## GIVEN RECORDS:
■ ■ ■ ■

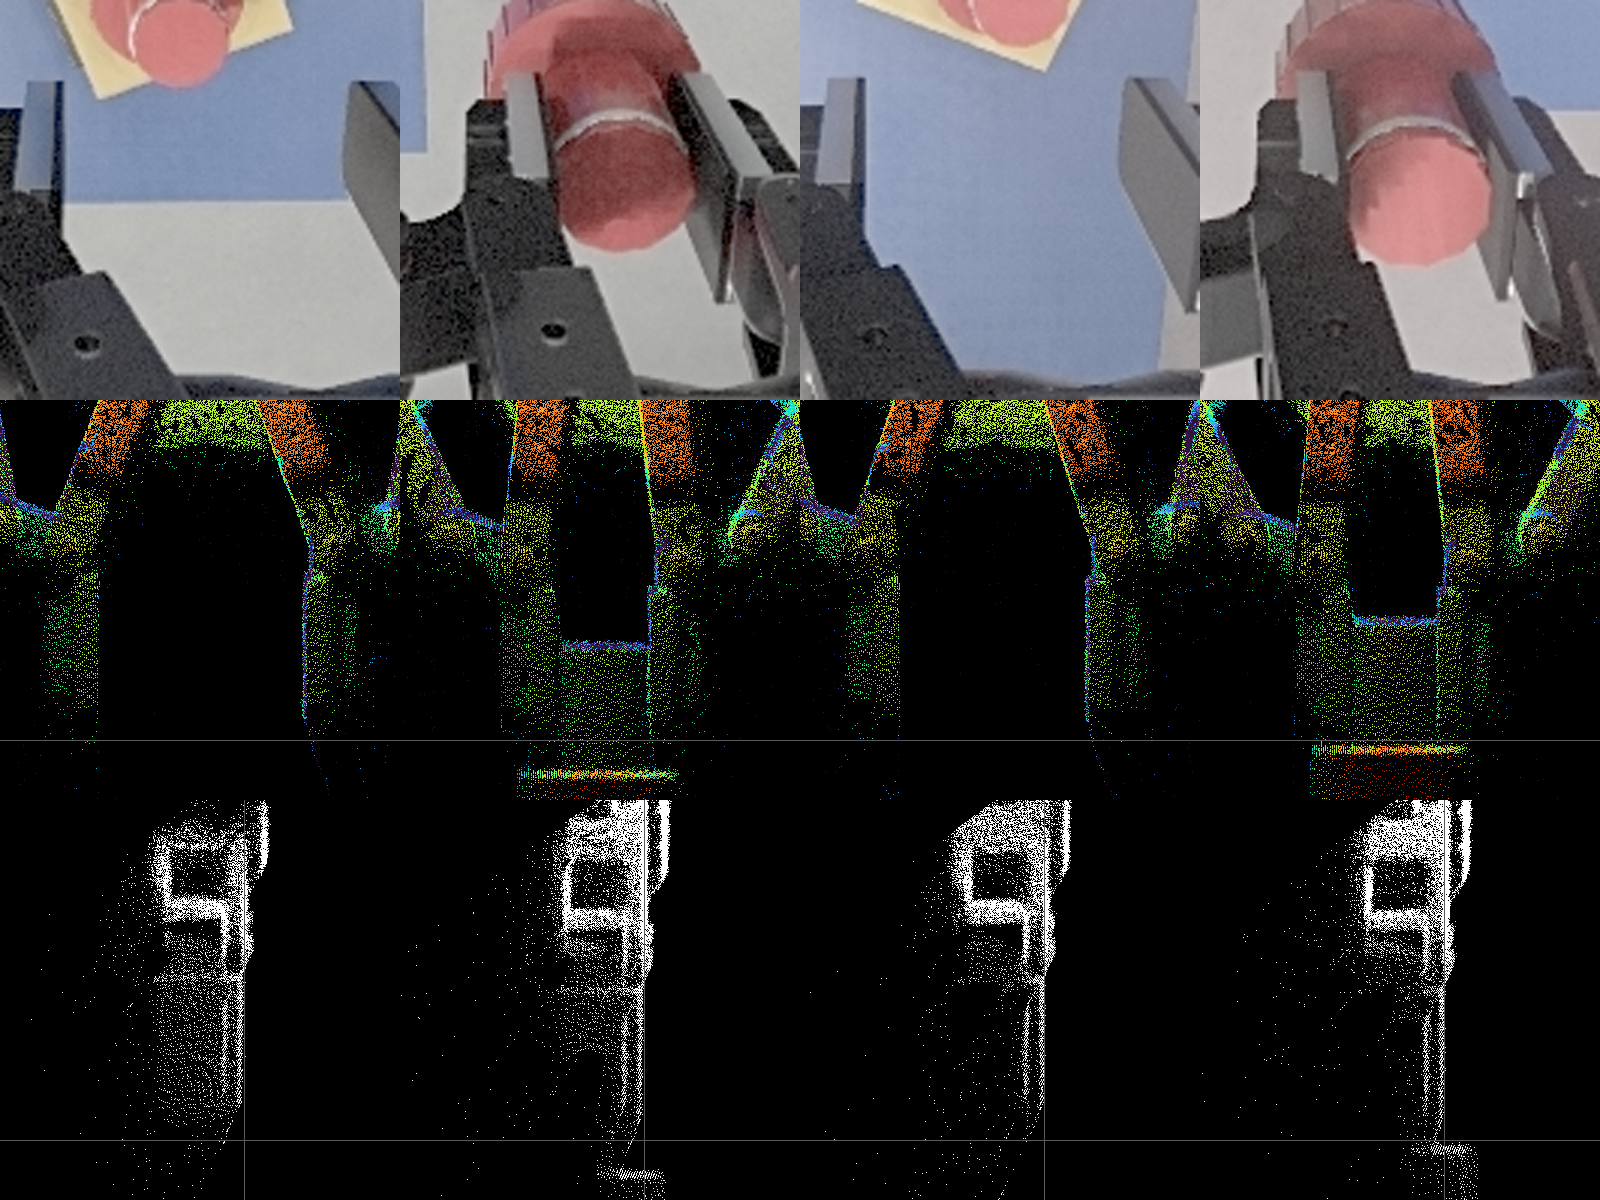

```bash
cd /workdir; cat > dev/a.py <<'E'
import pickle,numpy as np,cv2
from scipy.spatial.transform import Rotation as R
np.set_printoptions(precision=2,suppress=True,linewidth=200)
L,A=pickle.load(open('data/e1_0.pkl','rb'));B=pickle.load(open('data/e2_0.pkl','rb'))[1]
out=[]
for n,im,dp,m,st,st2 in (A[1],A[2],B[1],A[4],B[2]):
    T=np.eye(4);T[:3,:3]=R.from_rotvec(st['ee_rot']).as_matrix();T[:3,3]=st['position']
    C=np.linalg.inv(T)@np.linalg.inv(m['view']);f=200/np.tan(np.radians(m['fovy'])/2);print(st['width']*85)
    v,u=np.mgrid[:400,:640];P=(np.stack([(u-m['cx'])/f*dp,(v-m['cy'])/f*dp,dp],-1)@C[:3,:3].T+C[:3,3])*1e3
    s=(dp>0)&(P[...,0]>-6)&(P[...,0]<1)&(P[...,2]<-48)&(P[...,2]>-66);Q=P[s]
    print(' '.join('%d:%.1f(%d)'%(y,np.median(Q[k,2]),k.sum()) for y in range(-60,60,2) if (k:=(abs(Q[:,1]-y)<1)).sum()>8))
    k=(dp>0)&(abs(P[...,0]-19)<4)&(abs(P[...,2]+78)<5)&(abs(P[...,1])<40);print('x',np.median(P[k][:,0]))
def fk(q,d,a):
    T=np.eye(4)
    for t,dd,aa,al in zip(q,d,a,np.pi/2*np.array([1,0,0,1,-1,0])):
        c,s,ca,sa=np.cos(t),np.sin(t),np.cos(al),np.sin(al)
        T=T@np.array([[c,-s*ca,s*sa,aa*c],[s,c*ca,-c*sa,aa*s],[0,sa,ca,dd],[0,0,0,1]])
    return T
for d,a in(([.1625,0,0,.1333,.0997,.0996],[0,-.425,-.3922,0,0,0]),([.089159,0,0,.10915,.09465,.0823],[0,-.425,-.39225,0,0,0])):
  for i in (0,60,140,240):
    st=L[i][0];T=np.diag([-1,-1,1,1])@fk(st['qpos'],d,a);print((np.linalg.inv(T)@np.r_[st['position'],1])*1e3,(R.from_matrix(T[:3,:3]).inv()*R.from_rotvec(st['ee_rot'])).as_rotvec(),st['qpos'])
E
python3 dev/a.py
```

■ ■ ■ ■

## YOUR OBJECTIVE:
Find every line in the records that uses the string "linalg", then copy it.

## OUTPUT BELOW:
    C=np.linalg.inv(T)@np.linalg.inv(m['view']);f=200/np.tan(np.radians(m['fovy'])/2);print(st['width']*85)
    st=L[i][0];T=np.diag([-1,-1,1,1])@fk(st['qpos'],d,a);print((np.linalg.inv(T)@np.r_[st['position'],1])*1e3,(R.from_matrix(T[:3,:3]).inv()*R.from_rotvec(st['ee_rot'])).as_rotvec(),st['qpos'])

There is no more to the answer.